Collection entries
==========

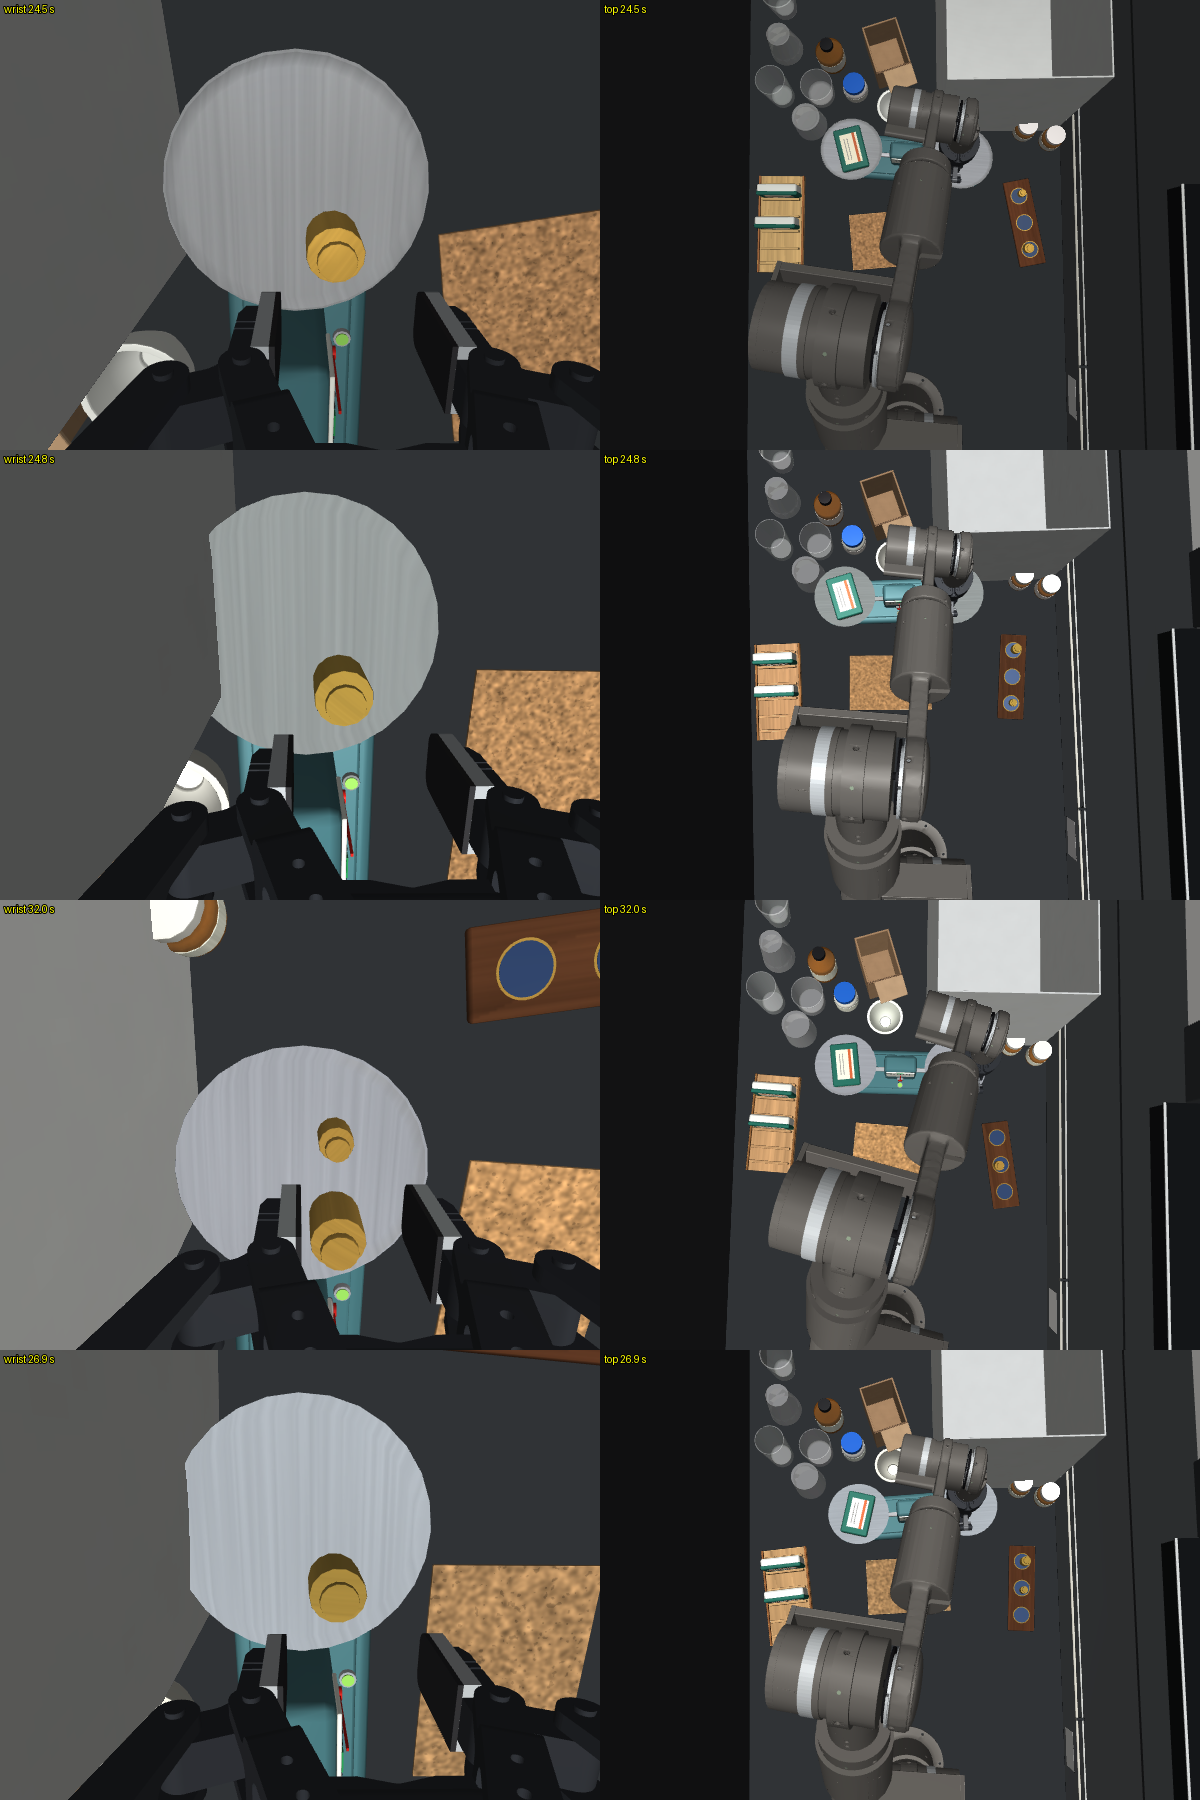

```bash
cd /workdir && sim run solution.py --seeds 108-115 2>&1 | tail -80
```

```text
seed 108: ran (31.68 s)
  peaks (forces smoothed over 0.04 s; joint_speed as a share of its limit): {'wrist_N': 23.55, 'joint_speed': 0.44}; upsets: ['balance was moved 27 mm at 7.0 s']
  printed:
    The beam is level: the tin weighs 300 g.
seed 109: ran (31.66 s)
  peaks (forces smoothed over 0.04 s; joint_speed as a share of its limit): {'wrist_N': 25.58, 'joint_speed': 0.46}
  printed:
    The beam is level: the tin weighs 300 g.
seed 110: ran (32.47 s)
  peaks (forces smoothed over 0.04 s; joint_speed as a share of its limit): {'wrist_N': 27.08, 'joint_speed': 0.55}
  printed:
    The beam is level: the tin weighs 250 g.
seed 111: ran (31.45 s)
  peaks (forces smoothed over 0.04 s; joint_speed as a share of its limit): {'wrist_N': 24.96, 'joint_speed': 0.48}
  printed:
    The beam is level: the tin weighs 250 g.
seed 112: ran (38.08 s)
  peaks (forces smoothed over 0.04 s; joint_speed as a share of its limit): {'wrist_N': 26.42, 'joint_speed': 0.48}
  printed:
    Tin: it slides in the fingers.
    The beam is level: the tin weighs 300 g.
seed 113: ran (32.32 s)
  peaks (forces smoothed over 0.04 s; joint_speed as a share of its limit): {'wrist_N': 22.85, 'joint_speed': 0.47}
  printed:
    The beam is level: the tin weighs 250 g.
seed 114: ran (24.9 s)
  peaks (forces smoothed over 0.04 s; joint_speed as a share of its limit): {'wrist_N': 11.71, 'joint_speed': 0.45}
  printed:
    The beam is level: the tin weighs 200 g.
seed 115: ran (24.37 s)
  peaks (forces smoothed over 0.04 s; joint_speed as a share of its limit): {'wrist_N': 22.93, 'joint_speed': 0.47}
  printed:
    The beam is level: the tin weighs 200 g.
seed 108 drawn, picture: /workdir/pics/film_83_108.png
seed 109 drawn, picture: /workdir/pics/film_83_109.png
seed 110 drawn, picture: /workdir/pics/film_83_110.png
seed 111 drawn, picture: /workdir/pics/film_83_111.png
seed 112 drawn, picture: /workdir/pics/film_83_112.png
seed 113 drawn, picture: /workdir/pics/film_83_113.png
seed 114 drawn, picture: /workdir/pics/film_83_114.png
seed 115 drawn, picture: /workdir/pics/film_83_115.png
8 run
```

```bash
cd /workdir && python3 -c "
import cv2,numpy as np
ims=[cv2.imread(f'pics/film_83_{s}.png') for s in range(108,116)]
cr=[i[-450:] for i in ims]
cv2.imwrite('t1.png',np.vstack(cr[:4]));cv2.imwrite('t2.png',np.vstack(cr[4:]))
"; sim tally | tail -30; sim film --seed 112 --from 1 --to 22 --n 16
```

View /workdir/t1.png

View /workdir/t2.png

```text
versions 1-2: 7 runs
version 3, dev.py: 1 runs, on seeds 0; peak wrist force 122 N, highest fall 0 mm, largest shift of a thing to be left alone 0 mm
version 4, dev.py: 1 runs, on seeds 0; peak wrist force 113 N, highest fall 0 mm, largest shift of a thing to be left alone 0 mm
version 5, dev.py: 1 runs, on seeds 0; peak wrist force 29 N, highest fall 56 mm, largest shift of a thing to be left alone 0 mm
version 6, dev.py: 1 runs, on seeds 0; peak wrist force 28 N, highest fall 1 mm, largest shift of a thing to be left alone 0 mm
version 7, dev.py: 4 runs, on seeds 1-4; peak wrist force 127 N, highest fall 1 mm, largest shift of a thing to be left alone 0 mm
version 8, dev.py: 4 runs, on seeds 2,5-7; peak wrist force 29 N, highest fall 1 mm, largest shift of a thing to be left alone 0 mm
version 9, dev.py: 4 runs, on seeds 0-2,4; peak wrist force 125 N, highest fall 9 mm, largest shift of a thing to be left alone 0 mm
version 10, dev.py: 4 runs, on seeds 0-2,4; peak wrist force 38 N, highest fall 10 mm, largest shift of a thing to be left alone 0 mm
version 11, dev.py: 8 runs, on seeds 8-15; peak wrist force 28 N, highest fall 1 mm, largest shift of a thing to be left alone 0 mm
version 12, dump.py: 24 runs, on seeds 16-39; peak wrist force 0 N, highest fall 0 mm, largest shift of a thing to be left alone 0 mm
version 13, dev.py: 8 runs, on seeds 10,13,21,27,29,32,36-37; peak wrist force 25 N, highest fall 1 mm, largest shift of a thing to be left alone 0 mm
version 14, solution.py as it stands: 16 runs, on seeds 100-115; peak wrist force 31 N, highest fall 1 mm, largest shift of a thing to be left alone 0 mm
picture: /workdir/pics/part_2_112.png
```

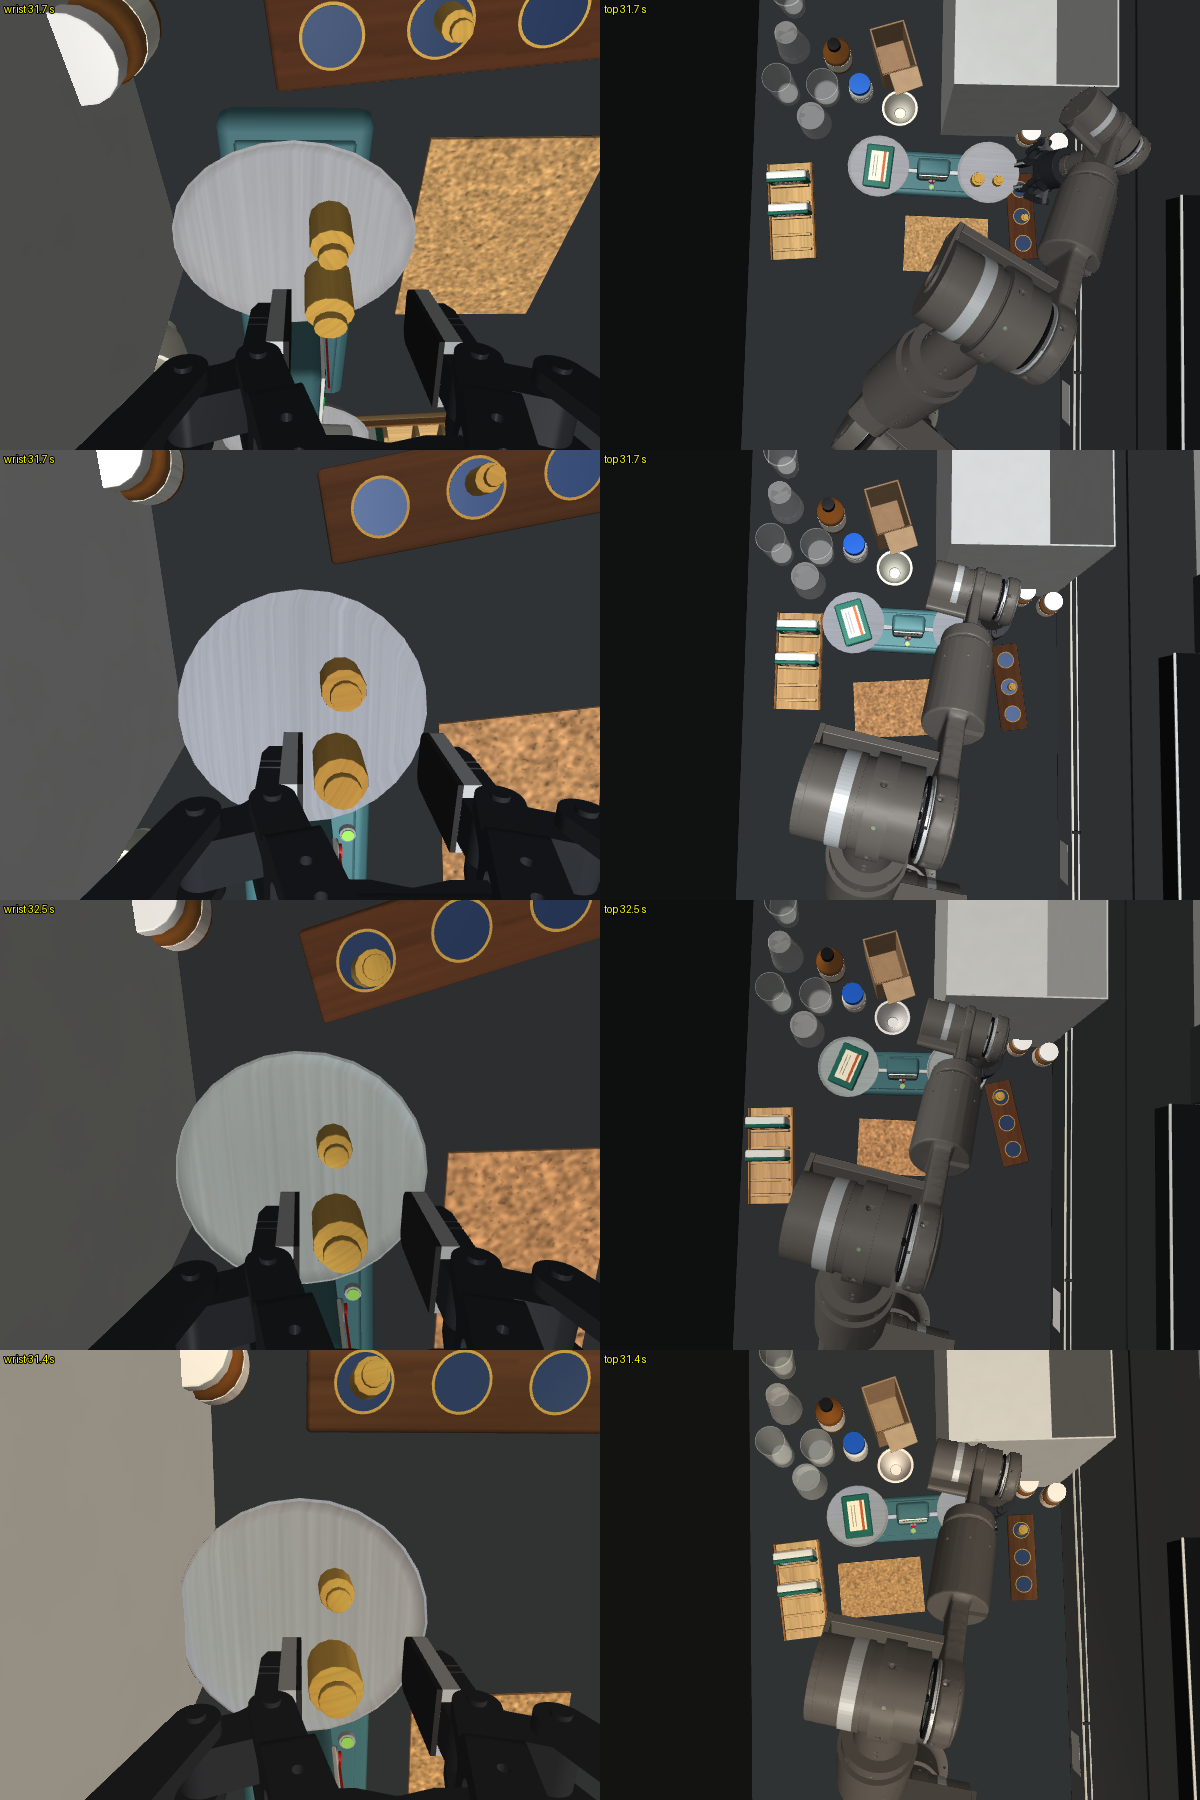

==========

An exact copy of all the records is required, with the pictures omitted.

```bash
cd /workdir && sim run solution.py --seeds 108-115 2>&1 | tail -80
```

```text
seed 108: ran (31.68 s)
  peaks (forces smoothed over 0.04 s; joint_speed as a share of its limit): {'wrist_N': 23.55, 'joint_speed': 0.44}; upsets: ['balance was moved 27 mm at 7.0 s']
  printed:
    The beam is level: the tin weighs 300 g.
seed 109: ran (31.66 s)
  peaks (forces smoothed over 0.04 s; joint_speed as a share of its limit): {'wrist_N': 25.58, 'joint_speed': 0.46}
  printed:
    The beam is level: the tin weighs 300 g.
seed 110: ran (32.47 s)
  peaks (forces smoothed over 0.04 s; joint_speed as a share of its limit): {'wrist_N': 27.08, 'joint_speed': 0.55}
  printed:
    The beam is level: the tin weighs 250 g.
seed 111: ran (31.45 s)
  peaks (forces smoothed over 0.04 s; joint_speed as a share of its limit): {'wrist_N': 24.96, 'joint_speed': 0.48}
  printed:
    The beam is level: the tin weighs 250 g.
seed 112: ran (38.08 s)
  peaks (forces smoothed over 0.04 s; joint_speed as a share of its limit): {'wrist_N': 26.42, 'joint_speed': 0.48}
  printed:
    Tin: it slides in the fingers.
    The beam is level: the tin weighs 300 g.
seed 113: ran (32.32 s)
  peaks (forces smoothed over 0.04 s; joint_speed as a share of its limit): {'wrist_N': 22.85, 'joint_speed': 0.47}
  printed:
    The beam is level: the tin weighs 250 g.
seed 114: ran (24.9 s)
  peaks (forces smoothed over 0.04 s; joint_speed as a share of its limit): {'wrist_N': 11.71, 'joint_speed': 0.45}
  printed:
    The beam is level: the tin weighs 200 g.
seed 115: ran (24.37 s)
  peaks (forces smoothed over 0.04 s; joint_speed as a share of its limit): {'wrist_N': 22.93, 'joint_speed': 0.47}
  printed:
    The beam is level: the tin weighs 200 g.
seed 108 drawn, picture: /workdir/pics/film_83_108.png
seed 109 drawn, picture: /workdir/pics/film_83_109.png
seed 110 drawn, picture: /workdir/pics/film_83_110.png
seed 111 drawn, picture: /workdir/pics/film_83_111.png
seed 112 drawn, picture: /workdir/pics/film_83_112.png
seed 113 drawn, picture: /workdir/pics/film_83_113.png
seed 114 drawn, picture: /workdir/pics/film_83_114.png
seed 115 drawn, picture: /workdir/pics/film_83_115.png
8 run
```

```bash
cd /workdir && python3 -c "
import cv2,numpy as np
ims=[cv2.imread(f'pics/film_83_{s}.png') for s in range(108,116)]
cr=[i[-450:] for i in ims]
cv2.imwrite('t1.png',np.vstack(cr[:4]));cv2.imwrite('t2.png',np.vstack(cr[4:]))
"; sim tally | tail -30; sim film --seed 112 --from 1 --to 22 --n 16
```

View /workdir/t1.png

View /workdir/t2.png

```text
versions 1-2: 7 runs
version 3, dev.py: 1 runs, on seeds 0; peak wrist force 122 N, highest fall 0 mm, largest shift of a thing to be left alone 0 mm
version 4, dev.py: 1 runs, on seeds 0; peak wrist force 113 N, highest fall 0 mm, largest shift of a thing to be left alone 0 mm
version 5, dev.py: 1 runs, on seeds 0; peak wrist force 29 N, highest fall 56 mm, largest shift of a thing to be left alone 0 mm
version 6, dev.py: 1 runs, on seeds 0; peak wrist force 28 N, highest fall 1 mm, largest shift of a thing to be left alone 0 mm
version 7, dev.py: 4 runs, on seeds 1-4; peak wrist force 127 N, highest fall 1 mm, largest shift of a thing to be left alone 0 mm
version 8, dev.py: 4 runs, on seeds 2,5-7; peak wrist force 29 N, highest fall 1 mm, largest shift of a thing to be left alone 0 mm
version 9, dev.py: 4 runs, on seeds 0-2,4; peak wrist force 125 N, highest fall 9 mm, largest shift of a thing to be left alone 0 mm
version 10, dev.py: 4 runs, on seeds 0-2,4; peak wrist force 38 N, highest fall 10 mm, largest shift of a thing to be left alone 0 mm
version 11, dev.py: 8 runs, on seeds 8-15; peak wrist force 28 N, highest fall 1 mm, largest shift of a thing to be left alone 0 mm
version 12, dump.py: 24 runs, on seeds 16-39; peak wrist force 0 N, highest fall 0 mm, largest shift of a thing to be left alone 0 mm
version 13, dev.py: 8 runs, on seeds 10,13,21,27,29,32,36-37; peak wrist force 25 N, highest fall 1 mm, largest shift of a thing to be left alone 0 mm
version 14, solution.py as it stands: 16 runs, on seeds 100-115; peak wrist force 31 N, highest fall 1 mm, largest shift of a thing to be left alone 0 mm
picture: /workdir/pics/part_2_112.png
```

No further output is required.